Еще за километр от фабрики она почувствовала легкий укол ментального прощупывания. Три миссионера-слухача несли круглосуточное дежурство, охраняя мозговой центр ордена от нежелательных визитов. Обычная охрана тоже оказалась на высоте. Высоченный глухой забор был украшен по верху новенькой, сверкающей на солнце спиралью колючей проволоки. Даже Степан, вызванный Лейлой по телефону, не смог просто провести ее на территорию. Ей пришлось показывать документы, и только после того, как ее паспортные данные были тщательно переписаны в журнал и дежурный выдал временный пропуск, она смогла пройти через проходную.
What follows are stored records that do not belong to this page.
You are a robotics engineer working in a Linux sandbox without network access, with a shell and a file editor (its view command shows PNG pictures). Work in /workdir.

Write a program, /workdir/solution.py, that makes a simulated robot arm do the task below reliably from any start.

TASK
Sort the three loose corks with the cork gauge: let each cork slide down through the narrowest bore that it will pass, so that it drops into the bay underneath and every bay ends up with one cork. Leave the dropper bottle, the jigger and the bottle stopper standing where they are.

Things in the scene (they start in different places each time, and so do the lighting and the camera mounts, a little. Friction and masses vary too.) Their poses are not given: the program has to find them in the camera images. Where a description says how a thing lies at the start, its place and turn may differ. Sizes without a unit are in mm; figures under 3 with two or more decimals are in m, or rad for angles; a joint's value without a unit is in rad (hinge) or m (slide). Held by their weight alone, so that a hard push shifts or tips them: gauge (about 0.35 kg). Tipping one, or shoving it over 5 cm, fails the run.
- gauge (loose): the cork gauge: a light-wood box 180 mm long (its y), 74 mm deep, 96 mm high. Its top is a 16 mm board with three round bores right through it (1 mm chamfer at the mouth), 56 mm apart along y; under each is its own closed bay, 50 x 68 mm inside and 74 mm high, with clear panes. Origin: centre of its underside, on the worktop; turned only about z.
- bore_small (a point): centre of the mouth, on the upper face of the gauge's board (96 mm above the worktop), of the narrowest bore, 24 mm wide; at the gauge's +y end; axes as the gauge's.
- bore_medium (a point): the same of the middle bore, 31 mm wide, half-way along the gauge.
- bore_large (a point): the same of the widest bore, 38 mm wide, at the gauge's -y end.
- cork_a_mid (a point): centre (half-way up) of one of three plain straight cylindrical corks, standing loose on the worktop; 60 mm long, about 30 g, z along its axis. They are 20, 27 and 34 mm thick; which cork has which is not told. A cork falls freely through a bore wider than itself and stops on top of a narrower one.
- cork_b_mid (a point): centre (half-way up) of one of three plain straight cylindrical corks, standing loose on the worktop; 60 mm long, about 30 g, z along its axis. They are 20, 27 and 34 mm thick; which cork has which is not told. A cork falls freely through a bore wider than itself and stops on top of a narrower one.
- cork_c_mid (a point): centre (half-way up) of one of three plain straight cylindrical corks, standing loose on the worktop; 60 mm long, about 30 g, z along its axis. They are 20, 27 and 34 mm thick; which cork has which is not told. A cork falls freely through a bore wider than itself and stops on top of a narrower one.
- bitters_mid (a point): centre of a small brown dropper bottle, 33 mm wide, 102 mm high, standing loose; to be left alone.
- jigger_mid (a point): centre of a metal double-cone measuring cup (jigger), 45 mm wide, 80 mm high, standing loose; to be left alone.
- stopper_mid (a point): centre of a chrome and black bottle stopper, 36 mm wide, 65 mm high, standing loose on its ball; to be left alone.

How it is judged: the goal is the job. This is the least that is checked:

В большом кабинете Жуковского, превращенном во временный штаб, она поздоровалась с Сергеем, обнялась с Настей, которая очень обрадовалась встрече, вежливо раскланялась с двумя китайцами, представившимися один Владимиром Петровичем, а другой — Александром Ивановичем. Быстро переглянувшись с Бойцовым и поняв из его ответного взгляда, что при гостях можно говорить свободно, Лейла сказала:
— Только что я расколола Сидорина. Поверьте, это было не самое приятное занятие. Не часто приходится сталкиваться с такой человеческой гнусью. Но боюсь, что все было напрасно. Сидорин не знает, где сейчас скрывается его нынешний шеф Фотиев. Единственное, что ему известно, — Иван Матвеевич улетел в Мадрид.
— Ну, в этом-то нет большой тайны, — сказал Степан. — В Испании расположена резиденция Айзенштадта, координатора европейской ложи, а сейчас там гостит и верховный координатор, так что компания для Ивана Матвеевича собралась самая подходящая.
— Вот именно! — согласилась с ним Лейла. — Но куда собирается Фотиев потом, Сидорин не знает, а улетел тот не меньше чем на две недели. Я на всякий случай сняла вторичный отпечаток его сознания. Если кто и сумеет разобраться с ним, так это только ты, Сергей.
— Что же, давай попробуем, — согласился Жуковский.
Несколько минут он сидел с закрытыми глазами, и только вздувшиеся на лбу жилы выдавали напряженную работу ума. Потом открыл глаза, удивленно обвел взглядом присутствующих, словно не понимая, где находится. А когда пришел в себя, произнес:
— Лейла, ты даже не представляешь себе, как много тебе удалось сделать…
17 июня (по старому стилю) 1908 года. Район Подкаменной Тунгуски.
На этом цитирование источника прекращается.